Another factor keeping SMEs in Excel is the easy linkage between the visualizations and calculations developed in spreadsheets, and the platform they’ve historically used to share those insights. We were surprised to hear that 95 percent of survey respondents are using email for sharing results with their colleagues. The sharing of insights via Excel charts embedded in an email that will eventually get buried in an inbox and thrown out to make room for yet more emails feels very 1995. What we see in companies embracing the digital age in manufacturing is they are turning towards browser-based advanced analytics applications facilitating online collaboration, easy permissions configuration, and sharing.
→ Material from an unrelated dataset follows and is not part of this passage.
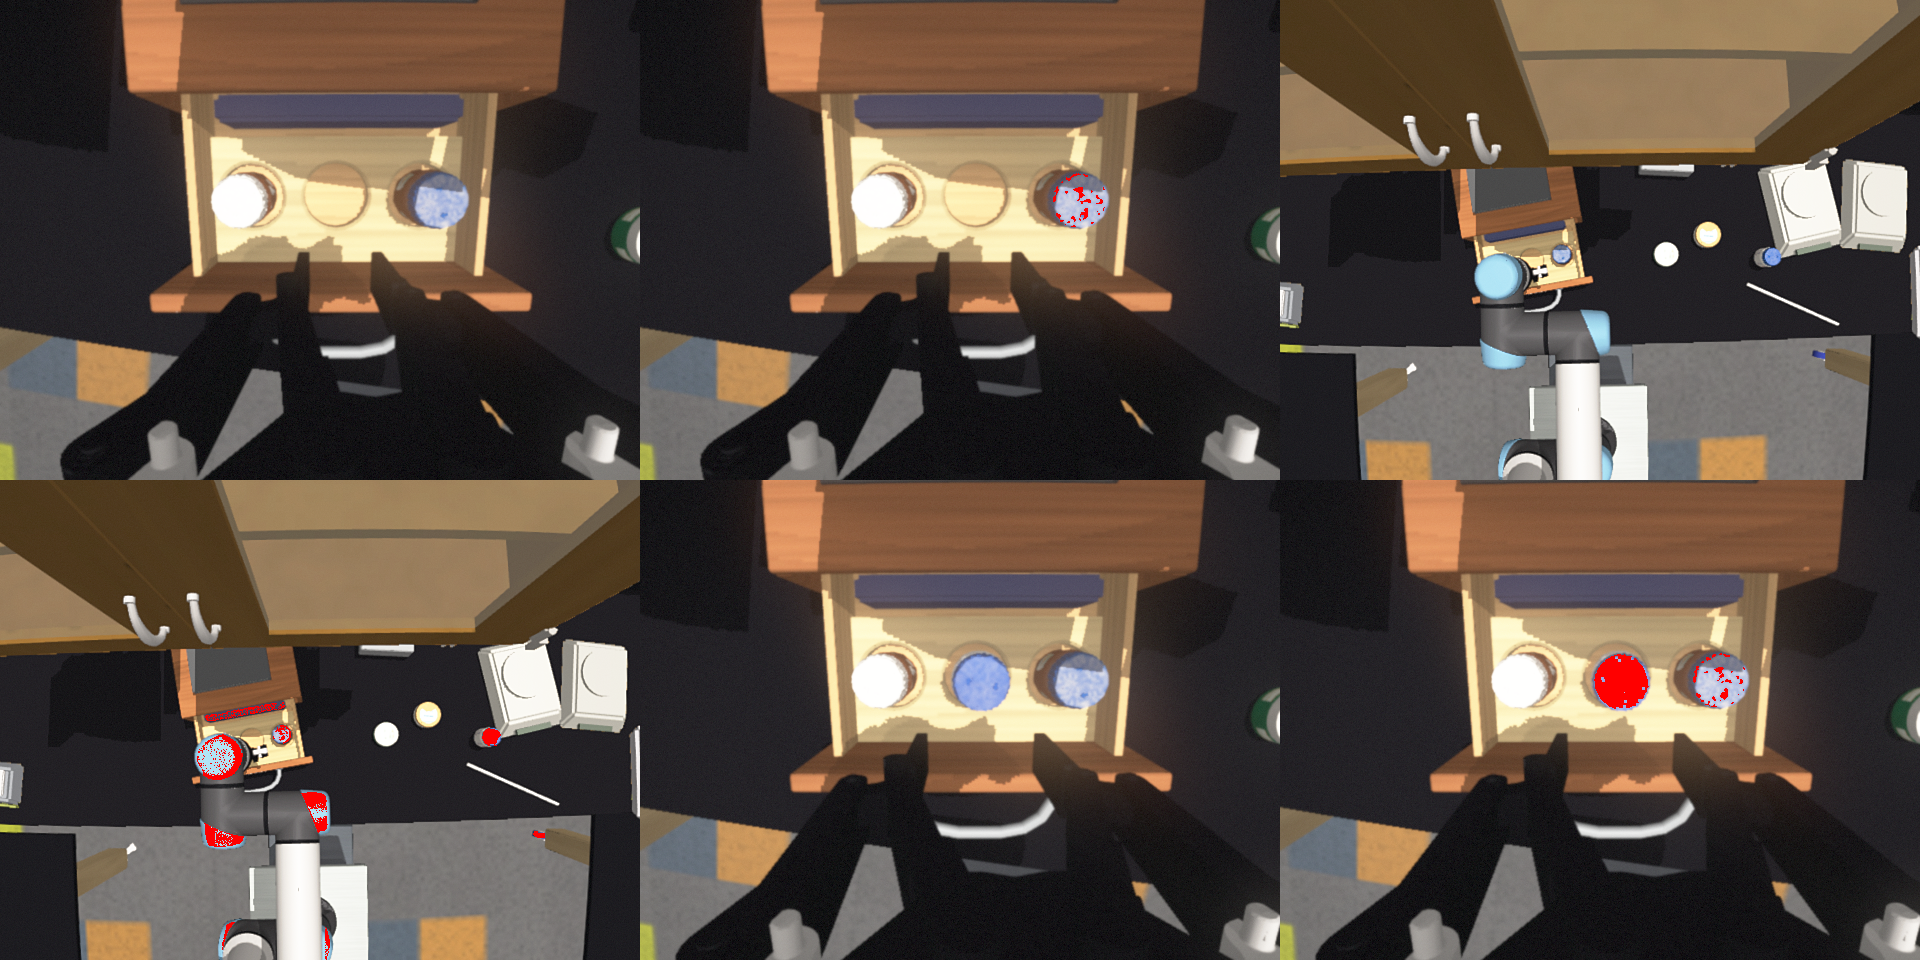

Machine Learning Myth Busters
Machine learning is becoming the new "Crossfit". If you aren’t boasting about your machine learning triumphs to all of LinkedIn, are you even doing machine learning?! Actually, you very well could be.
Instead of asking chemical industry professionals if they’re using machine learning, we asked them how they’re using it. Less than 10 percent of respondents reported writing their own machine learning algorithms, while nearly two thirds self-identified as consumers of existing ML algorithms, primarily in the form of other tools. This response was both surprising and encouraging. Machine learning doesn’t have to mean black box algorithms. It can mean models built on first principles understanding, process knowledge, and experience—where advanced statistics and ML software tools are transparent and presented in a low or no code environment, empowering process SMEs.
Chart: Chemical industry professionals' usage of machine learning (ML) in their analytics efforts.
The chemical industry professionals polled showed great understanding of a broad spectrum of machine learning concepts and high value analytics use cases. Removal of hurdles in areas such as organizational silos, workflow inefficiencies, ease of event identification, model development, KPI reporting, and sharing of insights will propel the chemical sector to the forefront of process data analytics innovation.